HOB - Hospital Oftalmológico de Brasília (DF) — Prova 2022
Uma paciente de 44 anos de idade, com diabetes tipo 2, relata dores abdominais há cerca de seis meses, principalmente em hipocôndrio direito e flanco direito. Realizou ultrassom de abdome, o qual mostrou múltiplos cálculos na vesícula biliar, que se encontrava com paredes finas e sem dilatação de vias biliares. Apresentava bilirrubina total de 0,7 mg/dL, AST = 35 UI (normal até 40), ALT = 64 (normal até 40 UI), fosfatase alcalina = 342 UI (normal até 250) e Gama GT = 743 UI (normal até 110). Com base nesse caso clínico hipotético, julgue o item.No caso de ser indicada a colecistectomia eletiva, o emprego de antibióticos após a cirurgia deve ser mantido por uma semana, para se evitarem complicações infecciosas pós-operatórias.
Colecistectomia eletiva sem infecção ativa → profilaxia ATB pré-operatória (dose única), NÃO pós-operatória prolongada.
Em colecistectomias eletivas, a profilaxia antibiótica é geralmente administrada antes da incisão cirúrgica e não é mantida por uma semana no pós-operatório, a menos que haja evidência de infecção estabelecida ou complicação infecciosa. A manutenção prolongada de antibióticos sem indicação aumenta o risco de resistência e efeitos adversos.
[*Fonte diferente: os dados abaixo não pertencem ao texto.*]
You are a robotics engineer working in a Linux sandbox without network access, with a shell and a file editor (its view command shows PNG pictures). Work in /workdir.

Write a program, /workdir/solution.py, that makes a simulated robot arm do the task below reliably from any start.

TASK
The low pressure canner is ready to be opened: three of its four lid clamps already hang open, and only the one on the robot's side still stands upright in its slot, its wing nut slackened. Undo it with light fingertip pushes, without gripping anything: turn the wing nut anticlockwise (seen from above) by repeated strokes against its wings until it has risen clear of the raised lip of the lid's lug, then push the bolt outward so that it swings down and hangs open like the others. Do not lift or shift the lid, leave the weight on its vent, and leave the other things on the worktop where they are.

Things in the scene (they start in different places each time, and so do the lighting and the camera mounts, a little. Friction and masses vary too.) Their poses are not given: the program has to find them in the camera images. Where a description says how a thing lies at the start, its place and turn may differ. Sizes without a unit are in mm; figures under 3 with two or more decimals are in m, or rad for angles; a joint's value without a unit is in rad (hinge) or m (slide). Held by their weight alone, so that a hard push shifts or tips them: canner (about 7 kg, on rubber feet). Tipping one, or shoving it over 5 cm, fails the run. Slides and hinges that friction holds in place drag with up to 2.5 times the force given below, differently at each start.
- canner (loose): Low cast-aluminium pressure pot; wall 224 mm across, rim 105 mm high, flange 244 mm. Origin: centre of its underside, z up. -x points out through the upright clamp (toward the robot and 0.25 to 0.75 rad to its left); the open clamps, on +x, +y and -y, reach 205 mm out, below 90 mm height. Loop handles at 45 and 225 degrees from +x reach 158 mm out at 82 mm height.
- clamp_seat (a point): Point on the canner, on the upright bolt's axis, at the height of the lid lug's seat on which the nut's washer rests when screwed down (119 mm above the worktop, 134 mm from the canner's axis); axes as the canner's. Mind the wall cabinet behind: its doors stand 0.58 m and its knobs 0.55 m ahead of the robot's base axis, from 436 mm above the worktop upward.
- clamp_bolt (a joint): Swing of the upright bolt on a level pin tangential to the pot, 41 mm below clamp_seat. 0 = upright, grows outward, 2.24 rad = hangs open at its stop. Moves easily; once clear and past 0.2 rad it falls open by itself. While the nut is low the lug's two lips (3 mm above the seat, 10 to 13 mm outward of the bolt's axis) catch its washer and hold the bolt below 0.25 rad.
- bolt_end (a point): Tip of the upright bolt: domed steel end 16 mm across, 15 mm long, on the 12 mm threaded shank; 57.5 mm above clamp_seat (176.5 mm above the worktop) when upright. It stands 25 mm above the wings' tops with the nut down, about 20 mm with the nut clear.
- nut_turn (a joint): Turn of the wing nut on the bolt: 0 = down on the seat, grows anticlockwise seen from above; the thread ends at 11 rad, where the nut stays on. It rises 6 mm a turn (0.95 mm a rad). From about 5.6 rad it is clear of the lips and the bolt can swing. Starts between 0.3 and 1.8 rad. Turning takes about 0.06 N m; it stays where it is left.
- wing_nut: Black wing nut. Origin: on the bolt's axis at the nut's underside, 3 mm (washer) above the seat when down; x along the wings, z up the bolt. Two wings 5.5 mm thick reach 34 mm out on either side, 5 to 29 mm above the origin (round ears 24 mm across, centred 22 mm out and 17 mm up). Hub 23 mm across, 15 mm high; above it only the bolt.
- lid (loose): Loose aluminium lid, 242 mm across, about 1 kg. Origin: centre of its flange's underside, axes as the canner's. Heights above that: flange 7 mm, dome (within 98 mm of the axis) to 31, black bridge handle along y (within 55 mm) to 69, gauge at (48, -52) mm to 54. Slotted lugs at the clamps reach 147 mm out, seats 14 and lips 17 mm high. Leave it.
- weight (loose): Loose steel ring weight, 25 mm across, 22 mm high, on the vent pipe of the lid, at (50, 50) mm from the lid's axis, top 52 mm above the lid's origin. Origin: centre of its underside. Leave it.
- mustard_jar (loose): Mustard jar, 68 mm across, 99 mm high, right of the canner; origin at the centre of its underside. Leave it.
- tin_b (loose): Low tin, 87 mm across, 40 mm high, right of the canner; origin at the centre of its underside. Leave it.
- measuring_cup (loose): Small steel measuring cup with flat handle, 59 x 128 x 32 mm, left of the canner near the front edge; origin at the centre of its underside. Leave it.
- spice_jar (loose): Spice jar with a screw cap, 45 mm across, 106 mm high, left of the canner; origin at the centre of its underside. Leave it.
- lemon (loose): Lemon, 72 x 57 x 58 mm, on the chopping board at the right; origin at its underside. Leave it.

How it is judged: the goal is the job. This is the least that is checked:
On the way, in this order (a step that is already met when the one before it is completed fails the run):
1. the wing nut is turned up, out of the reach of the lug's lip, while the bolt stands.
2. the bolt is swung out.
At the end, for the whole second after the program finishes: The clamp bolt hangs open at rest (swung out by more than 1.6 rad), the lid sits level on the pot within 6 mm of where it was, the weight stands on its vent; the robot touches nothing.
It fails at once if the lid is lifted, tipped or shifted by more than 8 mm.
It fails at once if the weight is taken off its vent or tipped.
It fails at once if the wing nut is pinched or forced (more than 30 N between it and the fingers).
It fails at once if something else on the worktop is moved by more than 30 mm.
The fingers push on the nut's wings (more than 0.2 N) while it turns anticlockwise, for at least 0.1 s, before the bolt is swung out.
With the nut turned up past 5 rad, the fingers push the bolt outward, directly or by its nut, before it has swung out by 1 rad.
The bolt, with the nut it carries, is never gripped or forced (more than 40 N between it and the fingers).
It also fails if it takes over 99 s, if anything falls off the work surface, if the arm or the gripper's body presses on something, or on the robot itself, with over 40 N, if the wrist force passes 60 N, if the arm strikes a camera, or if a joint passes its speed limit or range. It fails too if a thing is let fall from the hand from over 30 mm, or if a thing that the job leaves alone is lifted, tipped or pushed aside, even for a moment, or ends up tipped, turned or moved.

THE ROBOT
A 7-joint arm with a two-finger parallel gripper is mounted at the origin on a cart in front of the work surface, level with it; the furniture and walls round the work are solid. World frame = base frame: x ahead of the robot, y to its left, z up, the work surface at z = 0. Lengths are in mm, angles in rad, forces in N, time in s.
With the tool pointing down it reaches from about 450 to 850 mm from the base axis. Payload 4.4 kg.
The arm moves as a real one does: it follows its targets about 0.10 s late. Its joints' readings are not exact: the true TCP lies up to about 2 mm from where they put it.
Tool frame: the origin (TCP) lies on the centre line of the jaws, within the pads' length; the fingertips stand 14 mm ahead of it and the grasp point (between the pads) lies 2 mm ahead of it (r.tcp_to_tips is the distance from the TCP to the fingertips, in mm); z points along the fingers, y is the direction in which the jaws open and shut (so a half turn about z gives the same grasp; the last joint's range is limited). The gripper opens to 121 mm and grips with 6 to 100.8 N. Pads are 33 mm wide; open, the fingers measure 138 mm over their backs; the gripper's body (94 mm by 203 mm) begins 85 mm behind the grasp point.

A colecistectomia é um dos procedimentos cirúrgicos mais comuns, frequentemente realizada para tratar colelitíase sintomática. Em cirurgias eletivas, como no caso de colelitíase sem sinais de colecistite aguda ou colangite, a principal preocupação com infecção é a do sítio cirúrgico. A profilaxia antibiótica em colecistectomias eletivas é recomendada para reduzir o risco de infecção, especialmente em pacientes com fatores de risco como diabetes. No entanto, essa profilaxia consiste tipicamente em uma dose única de antibiótico administrada intravenosamente antes da incisão cirúrgica. Não há evidências que suportem a manutenção de antibióticos por uma semana no pós-operatório em casos eletivos sem infecção estabelecida. A prática de prolongar a antibioticoterapia profilática é desaconselhada, pois não confere benefício adicional na prevenção de infecções e, por outro lado, aumenta o risco de resistência antimicrobiana, efeitos colaterais e infecções por patógenos oportunistas, como Clostridioides difficile. O manejo pós-operatório deve focar na monitorização de sinais de infecção e tratamento específico se necessário.
A profilaxia antibiótica é indicada em colecistectomias eletivas, especialmente em pacientes com fatores de risco (como diabetes, idade avançada, imunossupressão) ou em casos de colecistite aguda, para reduzir o risco de infecção do sítio cirúrgico.
A profilaxia antibiótica deve ser administrada como uma dose única intravenosa antes da incisão cirúrgica. Não há indicação para manutenção por uma semana no pós-operatório em cirurgias eletivas sem infecção estabelecida.
A manutenção prolongada de antibióticos sem indicação aumenta o risco de desenvolvimento de resistência bacteriana, infecções por Clostridioides difficile e outros efeitos adversos dos medicamentos, sem benefício adicional na prevenção de infecções.